I trot to keep up. She seriously must need to pee. I scrape up the nerve to ask, “How do you know all this?”
“Just do.”
“Bullshit.”
“Leave it.”
“You were mobbed up, weren’t you? That’s why Allyson took—”
“The Mob? I was a cop!”
She screeches to a halt, fuming. For a moment, I’m sure she’s going to hit me. But then she leans her head back, closes her eyes, and mouths “fuck!”

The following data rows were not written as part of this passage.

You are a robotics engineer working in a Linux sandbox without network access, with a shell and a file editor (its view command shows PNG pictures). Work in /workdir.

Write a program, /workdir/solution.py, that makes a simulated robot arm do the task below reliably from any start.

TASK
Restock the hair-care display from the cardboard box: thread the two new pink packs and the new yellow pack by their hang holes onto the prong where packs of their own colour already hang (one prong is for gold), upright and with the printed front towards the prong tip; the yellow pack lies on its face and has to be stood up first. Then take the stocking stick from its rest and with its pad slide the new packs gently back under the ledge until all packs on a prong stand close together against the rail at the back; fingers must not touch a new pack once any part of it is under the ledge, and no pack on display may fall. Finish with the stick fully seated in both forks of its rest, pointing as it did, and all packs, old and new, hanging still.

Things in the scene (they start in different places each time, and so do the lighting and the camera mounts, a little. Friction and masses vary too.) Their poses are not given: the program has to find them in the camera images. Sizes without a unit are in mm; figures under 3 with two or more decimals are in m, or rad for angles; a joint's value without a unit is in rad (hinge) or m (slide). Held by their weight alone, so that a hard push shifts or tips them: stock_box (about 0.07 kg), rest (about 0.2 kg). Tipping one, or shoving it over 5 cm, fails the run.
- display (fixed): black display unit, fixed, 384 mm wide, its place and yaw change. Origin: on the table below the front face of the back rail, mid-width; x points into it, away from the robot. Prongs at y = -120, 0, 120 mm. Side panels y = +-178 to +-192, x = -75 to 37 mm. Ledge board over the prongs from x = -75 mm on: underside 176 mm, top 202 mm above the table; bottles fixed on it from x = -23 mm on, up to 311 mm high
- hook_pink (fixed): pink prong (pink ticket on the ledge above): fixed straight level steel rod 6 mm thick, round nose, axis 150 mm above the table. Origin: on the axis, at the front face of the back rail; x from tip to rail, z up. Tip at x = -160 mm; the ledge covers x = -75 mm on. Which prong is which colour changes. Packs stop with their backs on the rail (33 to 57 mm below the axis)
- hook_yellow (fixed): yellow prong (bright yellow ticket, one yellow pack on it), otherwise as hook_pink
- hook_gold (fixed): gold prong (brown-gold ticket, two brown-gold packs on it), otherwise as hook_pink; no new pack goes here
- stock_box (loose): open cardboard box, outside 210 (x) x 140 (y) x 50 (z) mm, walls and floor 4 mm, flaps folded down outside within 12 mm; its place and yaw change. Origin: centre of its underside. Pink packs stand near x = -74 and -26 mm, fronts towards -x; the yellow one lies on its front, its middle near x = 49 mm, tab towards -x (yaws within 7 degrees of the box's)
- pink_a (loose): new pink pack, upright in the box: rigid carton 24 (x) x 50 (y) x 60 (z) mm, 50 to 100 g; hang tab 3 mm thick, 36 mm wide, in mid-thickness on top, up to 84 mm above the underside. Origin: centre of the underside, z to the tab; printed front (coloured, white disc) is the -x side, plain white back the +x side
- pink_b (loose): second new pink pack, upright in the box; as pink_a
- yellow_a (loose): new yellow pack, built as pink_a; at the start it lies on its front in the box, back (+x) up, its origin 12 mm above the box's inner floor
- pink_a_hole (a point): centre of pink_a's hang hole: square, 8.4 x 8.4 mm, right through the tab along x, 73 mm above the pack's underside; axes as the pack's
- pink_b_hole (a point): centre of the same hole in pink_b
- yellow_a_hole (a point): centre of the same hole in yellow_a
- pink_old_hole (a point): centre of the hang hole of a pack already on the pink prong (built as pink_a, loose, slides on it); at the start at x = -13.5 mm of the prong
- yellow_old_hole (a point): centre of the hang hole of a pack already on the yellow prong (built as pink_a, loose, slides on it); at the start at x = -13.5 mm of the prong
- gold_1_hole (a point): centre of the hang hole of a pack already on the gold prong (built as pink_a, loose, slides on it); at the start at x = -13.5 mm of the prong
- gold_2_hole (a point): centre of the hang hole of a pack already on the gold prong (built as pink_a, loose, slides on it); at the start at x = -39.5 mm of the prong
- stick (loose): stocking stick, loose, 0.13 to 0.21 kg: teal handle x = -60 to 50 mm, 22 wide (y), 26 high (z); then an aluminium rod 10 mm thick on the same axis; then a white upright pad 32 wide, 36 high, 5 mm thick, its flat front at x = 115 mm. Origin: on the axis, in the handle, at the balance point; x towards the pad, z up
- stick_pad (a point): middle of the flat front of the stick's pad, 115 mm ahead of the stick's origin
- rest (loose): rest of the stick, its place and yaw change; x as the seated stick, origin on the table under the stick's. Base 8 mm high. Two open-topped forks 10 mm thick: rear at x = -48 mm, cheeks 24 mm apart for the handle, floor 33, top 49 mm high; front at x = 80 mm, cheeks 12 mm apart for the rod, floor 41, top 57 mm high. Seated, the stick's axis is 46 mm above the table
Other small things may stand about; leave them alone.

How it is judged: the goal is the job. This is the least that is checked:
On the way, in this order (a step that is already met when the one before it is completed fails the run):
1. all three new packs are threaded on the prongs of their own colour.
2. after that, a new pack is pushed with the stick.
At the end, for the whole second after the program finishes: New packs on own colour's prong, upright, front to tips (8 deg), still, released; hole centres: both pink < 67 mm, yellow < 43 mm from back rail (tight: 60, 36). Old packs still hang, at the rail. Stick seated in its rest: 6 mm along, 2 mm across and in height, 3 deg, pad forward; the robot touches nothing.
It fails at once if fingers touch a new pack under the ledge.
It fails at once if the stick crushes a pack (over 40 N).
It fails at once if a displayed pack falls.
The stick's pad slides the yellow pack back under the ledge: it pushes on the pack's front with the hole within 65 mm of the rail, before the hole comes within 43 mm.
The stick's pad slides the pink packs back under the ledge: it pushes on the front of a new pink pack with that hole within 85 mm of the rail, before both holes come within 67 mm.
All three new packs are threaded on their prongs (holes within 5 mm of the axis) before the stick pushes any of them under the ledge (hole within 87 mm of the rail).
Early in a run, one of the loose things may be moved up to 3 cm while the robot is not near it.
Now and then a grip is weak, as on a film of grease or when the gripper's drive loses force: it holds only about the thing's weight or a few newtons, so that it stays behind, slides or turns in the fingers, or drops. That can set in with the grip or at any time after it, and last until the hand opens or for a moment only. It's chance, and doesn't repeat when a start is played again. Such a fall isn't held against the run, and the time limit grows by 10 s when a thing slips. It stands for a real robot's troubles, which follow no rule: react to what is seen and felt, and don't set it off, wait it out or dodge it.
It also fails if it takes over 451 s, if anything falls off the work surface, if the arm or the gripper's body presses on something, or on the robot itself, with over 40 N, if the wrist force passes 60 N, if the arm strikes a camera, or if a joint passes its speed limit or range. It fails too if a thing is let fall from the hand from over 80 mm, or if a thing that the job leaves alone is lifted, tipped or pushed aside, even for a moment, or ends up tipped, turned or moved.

A cop. This explains so much: the way she moves, her attitude, the way her eyes are always looking for threats, even her vocabulary.
“Now you know,” Carson snarls. She’s staring at me with her sucking-lemons expression. “Happy?”
Not especially. Still, while she’s talking… “Were you a Mountie or something?”
That sets her off again. “Wasn’t any goddamn pony. TPS.” She must read the complete lack of a clue on my face. “Toronto Police Services. Detective sergeant, Organized Crime Enforcement.”
“Okay.” One more? Try it. “Why’d you stop?”
Her mouth twitches. “Wasn’t my idea.”